= The Reedbeds =

Former freshwater wetlands in South Australia

The Reedbeds was in the 19th and early 20th centuries the generally recognised name for an area of seasonal freshwater wetlands to the west of Adelaide, South Australia comprising the floodplains of the River Torrens, and drained to Gulf St Vincent by the tidal estuaries of the Port River and the Patawalonga River.
The ephemeral wetland was known as Witongga tarto (meaning 'low swampy reed country') to the indigenous Kaurna people.
The area was also formerly known as the Cowandilla Plains.
The wetlands were inundated annually by the winter flows of the River Torrens, and supported an abundance of wildlife, a valuable source of food for the Kaurna people during their summer camps along the coastal barrier dunes.

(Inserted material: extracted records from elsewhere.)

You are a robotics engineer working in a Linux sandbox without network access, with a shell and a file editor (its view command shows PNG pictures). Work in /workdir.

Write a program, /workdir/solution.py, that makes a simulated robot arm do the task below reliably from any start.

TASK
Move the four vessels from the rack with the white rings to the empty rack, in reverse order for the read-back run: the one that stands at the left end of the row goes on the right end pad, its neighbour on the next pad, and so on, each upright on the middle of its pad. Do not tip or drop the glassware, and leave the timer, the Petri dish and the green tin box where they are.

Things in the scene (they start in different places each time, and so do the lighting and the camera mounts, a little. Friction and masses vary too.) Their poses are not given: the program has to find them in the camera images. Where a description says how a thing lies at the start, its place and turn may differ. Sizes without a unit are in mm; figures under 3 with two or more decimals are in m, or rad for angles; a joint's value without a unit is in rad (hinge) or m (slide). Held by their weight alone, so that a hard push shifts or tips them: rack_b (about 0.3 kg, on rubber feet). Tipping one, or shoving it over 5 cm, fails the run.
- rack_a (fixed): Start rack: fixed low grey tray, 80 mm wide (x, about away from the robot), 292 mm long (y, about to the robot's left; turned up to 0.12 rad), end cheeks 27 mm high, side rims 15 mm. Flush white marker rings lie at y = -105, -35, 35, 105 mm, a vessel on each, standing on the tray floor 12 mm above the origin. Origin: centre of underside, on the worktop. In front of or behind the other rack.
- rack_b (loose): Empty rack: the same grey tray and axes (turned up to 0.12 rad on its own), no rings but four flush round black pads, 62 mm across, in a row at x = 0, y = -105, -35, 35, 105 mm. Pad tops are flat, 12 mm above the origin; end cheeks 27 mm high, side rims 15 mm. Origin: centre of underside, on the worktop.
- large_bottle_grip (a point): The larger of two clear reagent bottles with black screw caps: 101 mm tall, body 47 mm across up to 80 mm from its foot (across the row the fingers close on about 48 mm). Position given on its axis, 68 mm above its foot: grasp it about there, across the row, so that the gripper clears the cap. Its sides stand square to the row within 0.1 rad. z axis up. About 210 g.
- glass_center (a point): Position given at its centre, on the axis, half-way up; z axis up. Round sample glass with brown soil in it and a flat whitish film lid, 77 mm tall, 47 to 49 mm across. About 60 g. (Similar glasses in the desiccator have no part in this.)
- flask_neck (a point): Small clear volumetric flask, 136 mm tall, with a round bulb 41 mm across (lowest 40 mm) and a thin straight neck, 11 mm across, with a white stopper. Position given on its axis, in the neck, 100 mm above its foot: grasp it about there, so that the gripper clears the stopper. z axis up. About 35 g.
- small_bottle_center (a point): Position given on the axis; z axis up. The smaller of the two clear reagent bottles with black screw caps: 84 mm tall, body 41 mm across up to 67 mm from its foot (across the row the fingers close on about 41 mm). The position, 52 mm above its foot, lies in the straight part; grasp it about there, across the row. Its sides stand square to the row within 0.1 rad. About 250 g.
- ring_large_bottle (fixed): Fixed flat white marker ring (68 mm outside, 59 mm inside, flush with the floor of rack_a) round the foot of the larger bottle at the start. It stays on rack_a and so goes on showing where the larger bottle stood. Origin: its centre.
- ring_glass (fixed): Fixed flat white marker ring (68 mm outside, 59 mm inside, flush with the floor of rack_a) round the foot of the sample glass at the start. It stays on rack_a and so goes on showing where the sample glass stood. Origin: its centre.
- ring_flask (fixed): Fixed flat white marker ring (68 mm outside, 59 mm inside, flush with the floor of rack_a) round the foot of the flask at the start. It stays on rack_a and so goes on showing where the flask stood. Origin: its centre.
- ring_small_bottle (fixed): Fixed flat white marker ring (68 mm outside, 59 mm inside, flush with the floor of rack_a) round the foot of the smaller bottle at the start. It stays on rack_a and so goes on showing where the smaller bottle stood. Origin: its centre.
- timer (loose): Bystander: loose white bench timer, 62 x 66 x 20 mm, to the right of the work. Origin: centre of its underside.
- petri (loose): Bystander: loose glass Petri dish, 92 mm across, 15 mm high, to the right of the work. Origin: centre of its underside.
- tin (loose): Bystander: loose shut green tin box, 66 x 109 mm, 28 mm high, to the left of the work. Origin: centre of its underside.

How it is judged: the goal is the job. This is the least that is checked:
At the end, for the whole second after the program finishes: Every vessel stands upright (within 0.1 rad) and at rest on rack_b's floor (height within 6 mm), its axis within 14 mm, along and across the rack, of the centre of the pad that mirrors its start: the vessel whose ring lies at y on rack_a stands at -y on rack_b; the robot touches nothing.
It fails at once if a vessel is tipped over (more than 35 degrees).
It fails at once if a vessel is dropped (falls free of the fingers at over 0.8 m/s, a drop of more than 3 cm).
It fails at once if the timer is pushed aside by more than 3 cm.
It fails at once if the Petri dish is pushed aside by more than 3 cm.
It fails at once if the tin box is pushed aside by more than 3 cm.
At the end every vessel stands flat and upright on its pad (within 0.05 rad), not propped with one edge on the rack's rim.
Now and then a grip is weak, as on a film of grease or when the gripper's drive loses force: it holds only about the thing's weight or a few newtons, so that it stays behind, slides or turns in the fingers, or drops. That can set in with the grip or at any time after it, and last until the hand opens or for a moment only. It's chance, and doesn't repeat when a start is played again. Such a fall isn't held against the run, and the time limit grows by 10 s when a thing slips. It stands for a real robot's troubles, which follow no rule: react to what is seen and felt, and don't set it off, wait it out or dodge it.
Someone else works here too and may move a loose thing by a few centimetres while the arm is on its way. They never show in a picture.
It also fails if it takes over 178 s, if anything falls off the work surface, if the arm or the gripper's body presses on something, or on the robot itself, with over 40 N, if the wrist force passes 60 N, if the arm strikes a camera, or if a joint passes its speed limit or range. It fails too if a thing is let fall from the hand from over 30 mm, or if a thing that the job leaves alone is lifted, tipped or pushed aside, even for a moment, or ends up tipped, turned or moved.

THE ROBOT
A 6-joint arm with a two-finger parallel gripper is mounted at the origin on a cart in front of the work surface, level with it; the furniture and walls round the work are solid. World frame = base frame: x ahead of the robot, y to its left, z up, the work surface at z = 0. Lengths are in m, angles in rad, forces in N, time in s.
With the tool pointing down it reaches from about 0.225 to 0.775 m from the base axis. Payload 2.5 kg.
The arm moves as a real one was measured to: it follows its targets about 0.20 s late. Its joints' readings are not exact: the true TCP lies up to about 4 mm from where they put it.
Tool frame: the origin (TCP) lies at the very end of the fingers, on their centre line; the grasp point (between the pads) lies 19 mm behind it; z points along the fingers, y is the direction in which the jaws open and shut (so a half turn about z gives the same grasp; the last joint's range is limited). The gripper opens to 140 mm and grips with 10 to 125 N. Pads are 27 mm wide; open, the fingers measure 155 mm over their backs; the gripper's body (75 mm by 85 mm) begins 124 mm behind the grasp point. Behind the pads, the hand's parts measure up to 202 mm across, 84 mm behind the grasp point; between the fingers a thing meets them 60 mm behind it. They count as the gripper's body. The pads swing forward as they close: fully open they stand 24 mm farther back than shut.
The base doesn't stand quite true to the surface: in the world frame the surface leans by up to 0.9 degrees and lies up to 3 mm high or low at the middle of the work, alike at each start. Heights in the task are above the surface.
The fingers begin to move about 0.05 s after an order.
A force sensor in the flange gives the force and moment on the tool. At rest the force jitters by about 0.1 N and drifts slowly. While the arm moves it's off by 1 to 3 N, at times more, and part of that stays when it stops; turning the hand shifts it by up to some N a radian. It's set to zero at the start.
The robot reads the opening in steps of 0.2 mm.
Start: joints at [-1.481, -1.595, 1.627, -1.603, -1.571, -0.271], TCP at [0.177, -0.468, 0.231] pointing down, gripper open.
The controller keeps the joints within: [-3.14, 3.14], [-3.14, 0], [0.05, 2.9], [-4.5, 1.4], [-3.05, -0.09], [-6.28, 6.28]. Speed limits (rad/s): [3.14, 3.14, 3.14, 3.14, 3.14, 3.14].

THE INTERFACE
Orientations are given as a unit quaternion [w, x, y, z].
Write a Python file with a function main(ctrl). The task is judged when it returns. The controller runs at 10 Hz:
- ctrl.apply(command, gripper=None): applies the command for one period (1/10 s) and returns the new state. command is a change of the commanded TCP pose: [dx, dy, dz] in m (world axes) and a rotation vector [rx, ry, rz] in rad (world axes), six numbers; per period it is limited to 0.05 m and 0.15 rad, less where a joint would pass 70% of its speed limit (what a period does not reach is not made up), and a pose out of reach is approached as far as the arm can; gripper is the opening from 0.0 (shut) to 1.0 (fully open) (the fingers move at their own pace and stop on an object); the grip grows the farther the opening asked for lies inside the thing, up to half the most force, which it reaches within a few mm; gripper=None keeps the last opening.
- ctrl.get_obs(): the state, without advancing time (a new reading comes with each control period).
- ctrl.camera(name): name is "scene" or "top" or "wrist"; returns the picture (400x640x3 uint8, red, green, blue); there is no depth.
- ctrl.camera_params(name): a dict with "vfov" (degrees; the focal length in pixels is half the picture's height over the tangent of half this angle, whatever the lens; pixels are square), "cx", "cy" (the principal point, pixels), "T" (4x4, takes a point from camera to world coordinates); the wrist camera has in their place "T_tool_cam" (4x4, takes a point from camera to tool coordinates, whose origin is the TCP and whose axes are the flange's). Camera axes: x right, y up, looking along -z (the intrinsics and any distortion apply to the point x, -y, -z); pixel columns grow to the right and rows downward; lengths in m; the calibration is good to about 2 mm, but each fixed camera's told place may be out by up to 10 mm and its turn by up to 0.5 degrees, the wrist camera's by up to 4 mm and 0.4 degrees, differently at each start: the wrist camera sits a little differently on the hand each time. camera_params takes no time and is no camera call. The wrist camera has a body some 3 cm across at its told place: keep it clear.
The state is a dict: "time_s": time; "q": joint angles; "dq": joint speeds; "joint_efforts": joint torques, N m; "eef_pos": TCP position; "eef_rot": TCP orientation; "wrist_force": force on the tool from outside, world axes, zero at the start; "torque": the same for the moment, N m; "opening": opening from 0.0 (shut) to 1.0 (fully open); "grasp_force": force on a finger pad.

The area of the Reedbeds is roughly congruent with the present-day suburbs of Cowandilla, Fulham, Lockleys, Underdale and West Beach, including the Adelaide Airport.

Capt. Charles Sturt, famous for his exploration of the Murray River, was one of the early settlers in the Reedbeds. He acquired 390 acres of land in the northern portion and built his home there in 1840, naming it The Grange.

Another early settler in the area was John White (? – 30 December 1860), who arrived in the colony in 1836 and founded "Fulham Farm", named for the London suburb that was his former home. He was succeeded by his son Samuel White (c. 1835 – 16 November 1880), and grandson Samuel Albert White (1870–1954)

A typical settler in the area may have been James Leason (c. 1821 – 29 July 1908), an undistinguished but hard-working and enterprising farmer who took over "St James farm" in 1859, and when he left the area in 1877 his lease of 300 acres had 236 acres under wheat, and was running 27 horses and 36 fat cattle.

Charles Fisher and his brother Hurtle, and William Blackler were noted horse breeders in the area.

The Reedbeds Cavalry was a short-lived (1860–1870) unit of the South Australian Militia (later known as the South Australian Volunteer Force) of which Gabriel Bennett and Gray of "Frogmore" were prominent officers.